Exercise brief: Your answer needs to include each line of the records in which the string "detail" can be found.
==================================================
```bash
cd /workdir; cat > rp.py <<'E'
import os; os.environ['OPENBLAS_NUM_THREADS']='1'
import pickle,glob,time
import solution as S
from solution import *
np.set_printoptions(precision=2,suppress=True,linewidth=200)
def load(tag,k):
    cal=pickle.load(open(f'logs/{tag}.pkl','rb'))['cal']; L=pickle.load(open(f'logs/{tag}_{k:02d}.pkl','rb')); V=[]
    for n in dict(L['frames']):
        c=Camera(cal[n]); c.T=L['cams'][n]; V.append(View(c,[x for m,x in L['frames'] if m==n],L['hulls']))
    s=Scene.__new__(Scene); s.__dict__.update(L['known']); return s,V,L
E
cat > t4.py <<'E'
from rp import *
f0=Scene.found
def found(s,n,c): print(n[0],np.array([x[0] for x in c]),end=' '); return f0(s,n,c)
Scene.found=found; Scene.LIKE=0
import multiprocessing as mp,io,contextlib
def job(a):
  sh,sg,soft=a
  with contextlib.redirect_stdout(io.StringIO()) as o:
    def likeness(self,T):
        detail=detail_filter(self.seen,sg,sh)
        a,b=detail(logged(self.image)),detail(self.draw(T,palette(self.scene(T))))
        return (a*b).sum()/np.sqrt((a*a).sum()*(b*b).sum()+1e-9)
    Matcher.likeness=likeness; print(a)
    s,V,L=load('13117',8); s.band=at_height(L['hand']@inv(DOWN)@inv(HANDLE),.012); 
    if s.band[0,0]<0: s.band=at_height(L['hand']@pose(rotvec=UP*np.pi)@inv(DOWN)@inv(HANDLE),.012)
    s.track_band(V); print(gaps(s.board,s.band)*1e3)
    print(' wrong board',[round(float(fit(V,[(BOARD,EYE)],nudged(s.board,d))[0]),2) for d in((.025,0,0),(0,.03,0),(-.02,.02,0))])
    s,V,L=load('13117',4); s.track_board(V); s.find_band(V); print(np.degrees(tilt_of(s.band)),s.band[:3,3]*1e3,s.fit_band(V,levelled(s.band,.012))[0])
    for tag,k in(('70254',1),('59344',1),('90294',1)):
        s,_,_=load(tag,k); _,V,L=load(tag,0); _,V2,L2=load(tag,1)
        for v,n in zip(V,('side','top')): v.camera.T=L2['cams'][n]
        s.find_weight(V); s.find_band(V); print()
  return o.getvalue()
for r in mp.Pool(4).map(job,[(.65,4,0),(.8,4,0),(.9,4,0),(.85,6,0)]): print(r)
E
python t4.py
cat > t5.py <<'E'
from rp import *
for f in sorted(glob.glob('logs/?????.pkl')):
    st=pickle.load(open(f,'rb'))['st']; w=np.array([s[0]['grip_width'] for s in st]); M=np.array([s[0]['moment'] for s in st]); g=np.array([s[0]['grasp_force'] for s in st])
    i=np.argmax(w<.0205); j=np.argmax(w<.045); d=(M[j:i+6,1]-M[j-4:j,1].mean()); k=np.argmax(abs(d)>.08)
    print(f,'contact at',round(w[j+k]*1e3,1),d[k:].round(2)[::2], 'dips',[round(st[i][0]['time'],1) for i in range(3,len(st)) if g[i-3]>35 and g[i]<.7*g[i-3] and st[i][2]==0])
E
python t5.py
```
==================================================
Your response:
        detail=detail_filter(self.seen,sg,sh)
        a,b=detail(logged(self.image)),detail(self.draw(T,palette(self.scene(T))))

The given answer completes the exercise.